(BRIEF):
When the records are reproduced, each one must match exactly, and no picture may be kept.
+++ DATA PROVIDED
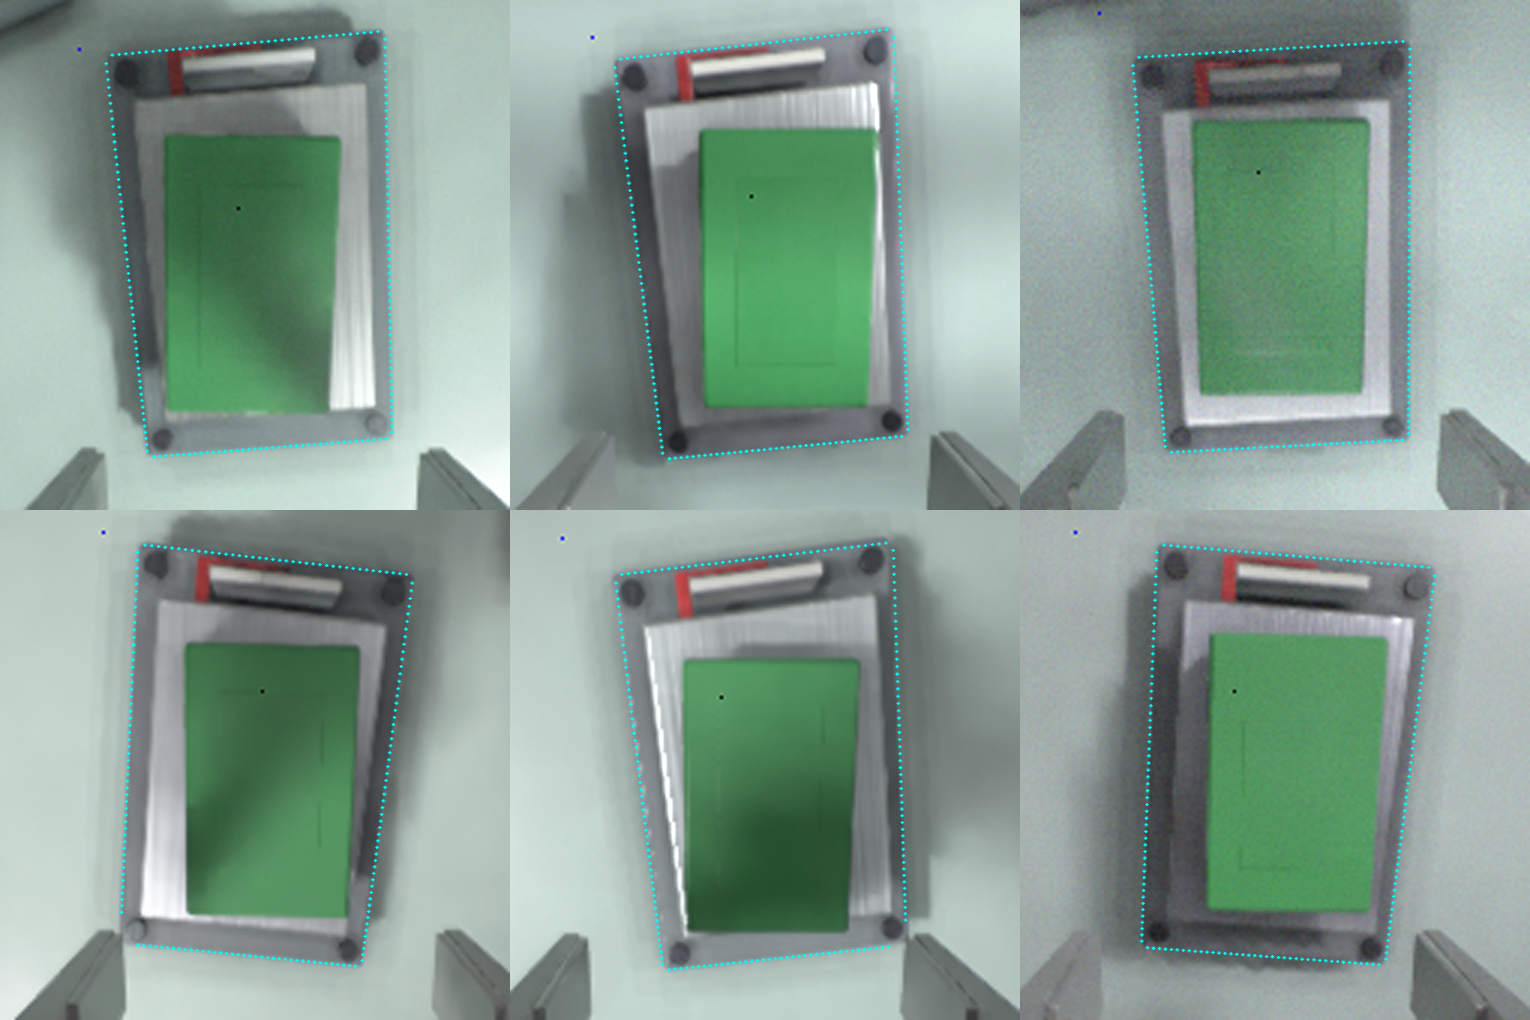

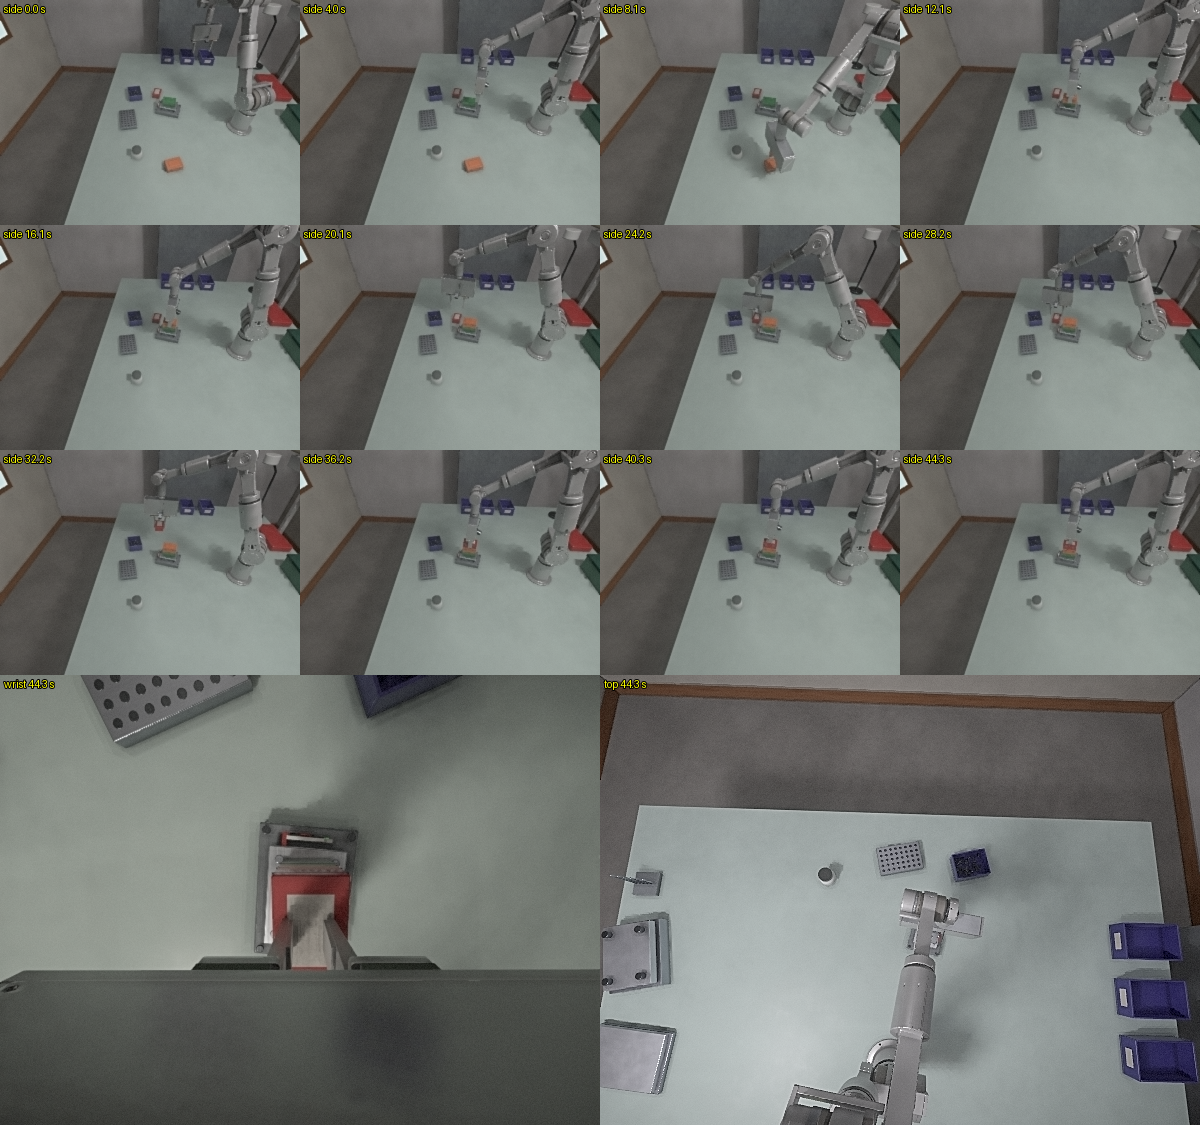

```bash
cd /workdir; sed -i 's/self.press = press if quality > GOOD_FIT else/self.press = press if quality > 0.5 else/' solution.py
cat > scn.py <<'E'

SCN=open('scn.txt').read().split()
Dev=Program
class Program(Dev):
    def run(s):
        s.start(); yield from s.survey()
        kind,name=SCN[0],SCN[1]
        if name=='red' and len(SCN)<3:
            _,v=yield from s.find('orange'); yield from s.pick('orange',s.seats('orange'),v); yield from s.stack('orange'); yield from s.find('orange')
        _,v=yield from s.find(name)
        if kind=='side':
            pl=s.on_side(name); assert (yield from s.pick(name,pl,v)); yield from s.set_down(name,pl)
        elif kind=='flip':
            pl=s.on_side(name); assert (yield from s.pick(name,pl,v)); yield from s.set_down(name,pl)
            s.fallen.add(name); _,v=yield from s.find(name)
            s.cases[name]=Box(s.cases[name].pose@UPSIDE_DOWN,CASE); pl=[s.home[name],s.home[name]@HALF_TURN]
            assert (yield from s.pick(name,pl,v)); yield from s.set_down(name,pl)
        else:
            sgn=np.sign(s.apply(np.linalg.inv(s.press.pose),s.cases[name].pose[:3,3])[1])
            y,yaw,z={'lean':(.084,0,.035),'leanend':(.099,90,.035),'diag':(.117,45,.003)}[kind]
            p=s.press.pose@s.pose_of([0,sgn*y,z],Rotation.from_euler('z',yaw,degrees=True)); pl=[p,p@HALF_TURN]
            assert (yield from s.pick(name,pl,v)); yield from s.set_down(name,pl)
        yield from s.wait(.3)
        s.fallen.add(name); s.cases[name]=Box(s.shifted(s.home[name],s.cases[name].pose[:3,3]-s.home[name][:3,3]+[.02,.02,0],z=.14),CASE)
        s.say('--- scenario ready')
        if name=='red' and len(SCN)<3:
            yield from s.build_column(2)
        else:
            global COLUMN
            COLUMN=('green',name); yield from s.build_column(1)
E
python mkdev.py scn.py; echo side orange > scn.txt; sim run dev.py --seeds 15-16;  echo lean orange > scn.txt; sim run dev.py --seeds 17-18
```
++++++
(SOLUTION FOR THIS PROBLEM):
```bash
cd /workdir; sed -i 's/self.press = press if quality > GOOD_FIT else/self.press = press if quality > 0.5 else/' solution.py
cat > scn.py <<'E'

SCN=open('scn.txt').read().split()
Dev=Program
class Program(Dev):
    def run(s):
        s.start(); yield from s.survey()
        kind,name=SCN[0],SCN[1]
        if name=='red' and len(SCN)<3:
            _,v=yield from s.find('orange'); yield from s.pick('orange',s.seats('orange'),v); yield from s.stack('orange'); yield from s.find('orange')
        _,v=yield from s.find(name)
        if kind=='side':
            pl=s.on_side(name); assert (yield from s.pick(name,pl,v)); yield from s.set_down(name,pl)
        elif kind=='flip':
            pl=s.on_side(name); assert (yield from s.pick(name,pl,v)); yield from s.set_down(name,pl)
            s.fallen.add(name); _,v=yield from s.find(name)
            s.cases[name]=Box(s.cases[name].pose@UPSIDE_DOWN,CASE); pl=[s.home[name],s.home[name]@HALF_TURN]
            assert (yield from s.pick(name,pl,v)); yield from s.set_down(name,pl)
        else:
            sgn=np.sign(s.apply(np.linalg.inv(s.press.pose),s.cases[name].pose[:3,3])[1])
            y,yaw,z={'lean':(.084,0,.035),'leanend':(.099,90,.035),'diag':(.117,45,.003)}[kind]
            p=s.press.pose@s.pose_of([0,sgn*y,z],Rotation.from_euler('z',yaw,degrees=True)); pl=[p,p@HALF_TURN]
            assert (yield from s.pick(name,pl,v)); yield from s.set_down(name,pl)
        yield from s.wait(.3)
        s.fallen.add(name); s.cases[name]=Box(s.shifted(s.home[name],s.cases[name].pose[:3,3]-s.home[name][:3,3]+[.02,.02,0],z=.14),CASE)
        s.say('--- scenario ready')
        if name=='red' and len(SCN)<3:
            yield from s.build_column(2)
        else:
            global COLUMN
            COLUMN=('green',name); yield from s.build_column(1)
E
python mkdev.py scn.py; echo side orange > scn.txt; sim run dev.py --seeds 15-16;  echo lean orange > scn.txt; sim run dev.py --seeds 17-18
```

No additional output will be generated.